The young squire, though educated abroad, had just
such a training as made him popular. For he passed
part of every year in Texas with Dick Millard, and
all that could be known about horses and hunting and
woodcraft, Harry Hallam knew. He had also taken
on very easily the Texan manner, frank, yet rather
proud and phlegmatic: “Evidently a young
man who knows what he wants, and will be apt to get
it,” said Whaley.
“Nine Yorkshire jockeys knocked
into one couldn’t blind him on a horse,”
said young Horton.
“And I’ll lay a guinea
he’ll lead in every hunting field.”
“And they do say, he’s a first-rate scholar
besides.”
Such conversations regarding him were
indefinitely repeated, and varied.
When he was in his eighteenth year
the estate was absolutely free of every claim, and
in a condition which reflected the greatest credit
upon those in whose care it had been placed. It
was at this time that Richard and Elizabeth took the
young man into his grandfather’s room, and laid
before him the title deeds of his patrimony and the
schedule of its various incomes. Then, also,
they told him, with infinite kindness and forbearance,
the story of his father’s efforts and failures,
and the manner in which the estate had been handled,
so that it might be made over to him free of all debt
and stain.
Harry said very little. His adopted
parents liked him the better for that. But he
was profoundly amazed and grateful. Then he went
to Cambridge, and for three years Elizabeth did not
see him. It had been arranged, however, that
the whole family should meet at Hallam on the anniversary
of his majority, and the occurrence was celebrated
with every public festivity that had always attended
that event in the Hallam family. There was nothing
to dim the occasion.

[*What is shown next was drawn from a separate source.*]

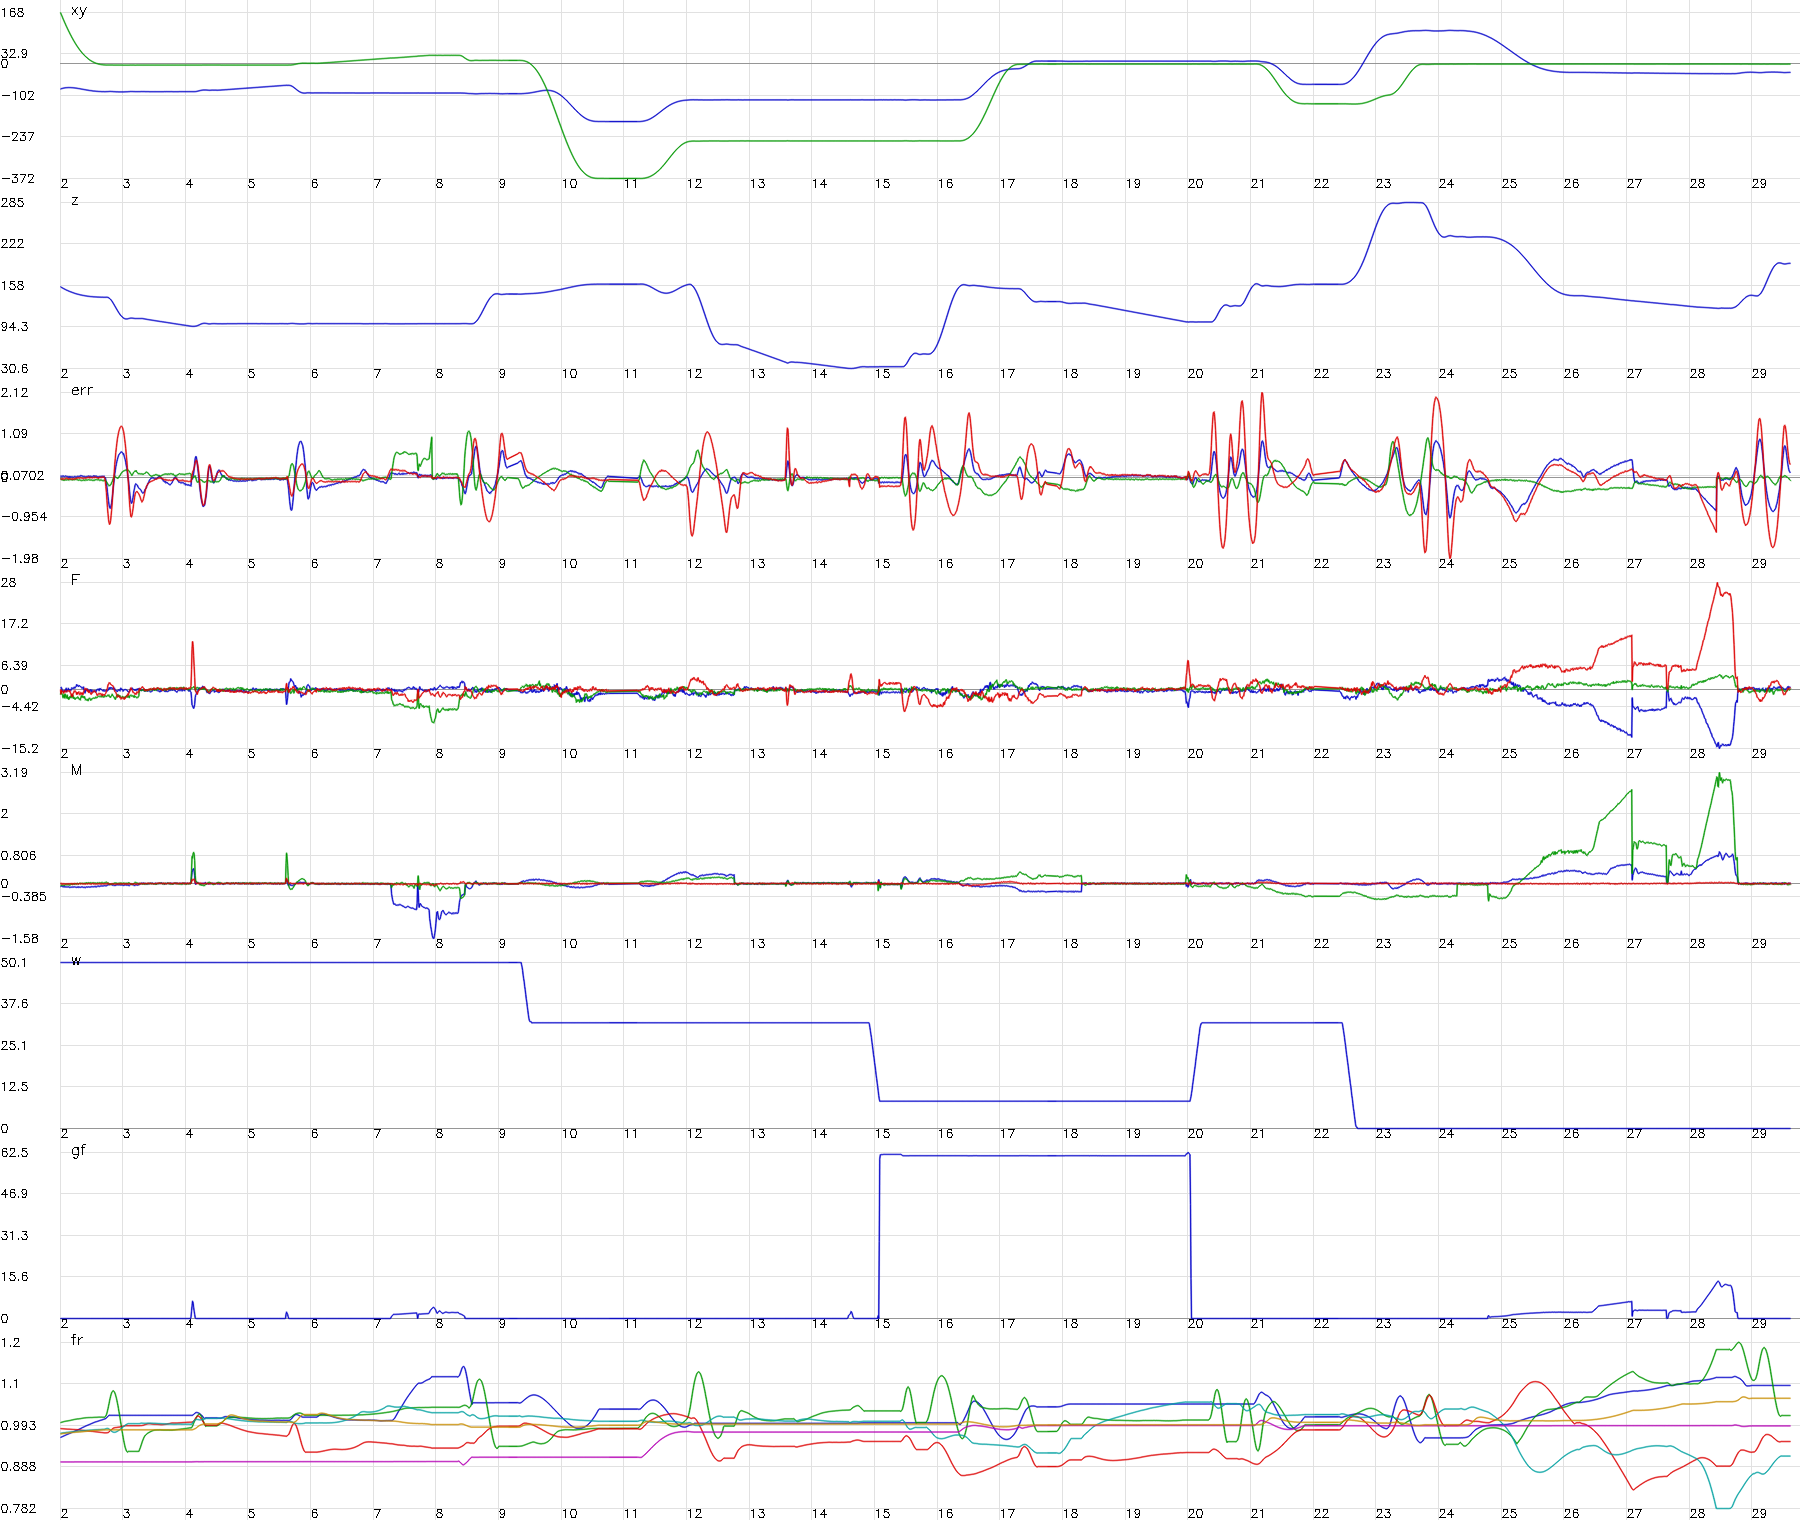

Every one, Far and near,
took the opportunity to show that ill-thoughts and
ill-feelings were forever buried, and Elizabeth and
Richard were feted with especial honor.
“Few women would hev done so
well by t’ land and t’ family,” admitted
even Lord Eltham, “and if I wasn’t so old
and feeble, I’d go and tell her so; and to be
foreign-born, that Mr. Fontaine has been varry square,
that he hes. He shows t’ English blood in
him.”
“Ay, it’s hard to wear
Yorkshire out. It bears a deal o’ waterin’,
and is still strong and straight-for’ard,”
answered Whaley.
“Now he’ll hev to wed and settle down.”
“He’ll do that. I’ve
seen a deal o’ him, and I’ve noticed that
he has neither eyes nor ears but for our little lass,
a varry bonny lass she is!”
“It’ll be Alice Horton, happen?”
“Nay, it isn’t. It’s
his cousin, Bessie Fontaine. She’s but a
girl yet, but she’s t’ varry image o’
her mother, just what Elizabeth Hallam was at sixteen—happen
only a bit slighter and more delicate-looking.”
“And no wonder, Whaley.
To be brought up i’ a place like that New Orleans.

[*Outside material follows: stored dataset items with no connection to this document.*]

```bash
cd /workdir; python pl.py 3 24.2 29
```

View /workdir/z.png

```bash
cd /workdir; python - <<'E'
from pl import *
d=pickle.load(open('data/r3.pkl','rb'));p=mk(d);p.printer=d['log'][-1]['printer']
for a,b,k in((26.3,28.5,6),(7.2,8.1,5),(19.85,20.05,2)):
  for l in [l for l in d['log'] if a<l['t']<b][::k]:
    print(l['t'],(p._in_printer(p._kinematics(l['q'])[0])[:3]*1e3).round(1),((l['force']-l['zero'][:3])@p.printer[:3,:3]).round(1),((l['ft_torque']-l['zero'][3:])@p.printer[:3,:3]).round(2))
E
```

Why-a! they do say that t’ winter weather there
is like our haymakin’ time! Poor thing!
She’ll get a bit o’ color here, I’se
warrant.”
The Yorkshire lawyer had seen even
into a love affair, with clear eyes. Bessie and
Harry had already confided their affection to Elizabeth,
but she was quite determined that there should be no
engagement until after Harry returned from a three-years’
travel in Europe and Asia.
“Then, Harry,” she said,
“you will have seen the women of many lands.
And Bessie will also have seen something of the world,
and of the society around her. She must choose
you from among all others, and not simply because
habit and contiguity and family relations have thrown
you together.”
Still it pleased her, that from every
part of the world came regularly and constantly letters
and tokens of Harry’s love for her daughter.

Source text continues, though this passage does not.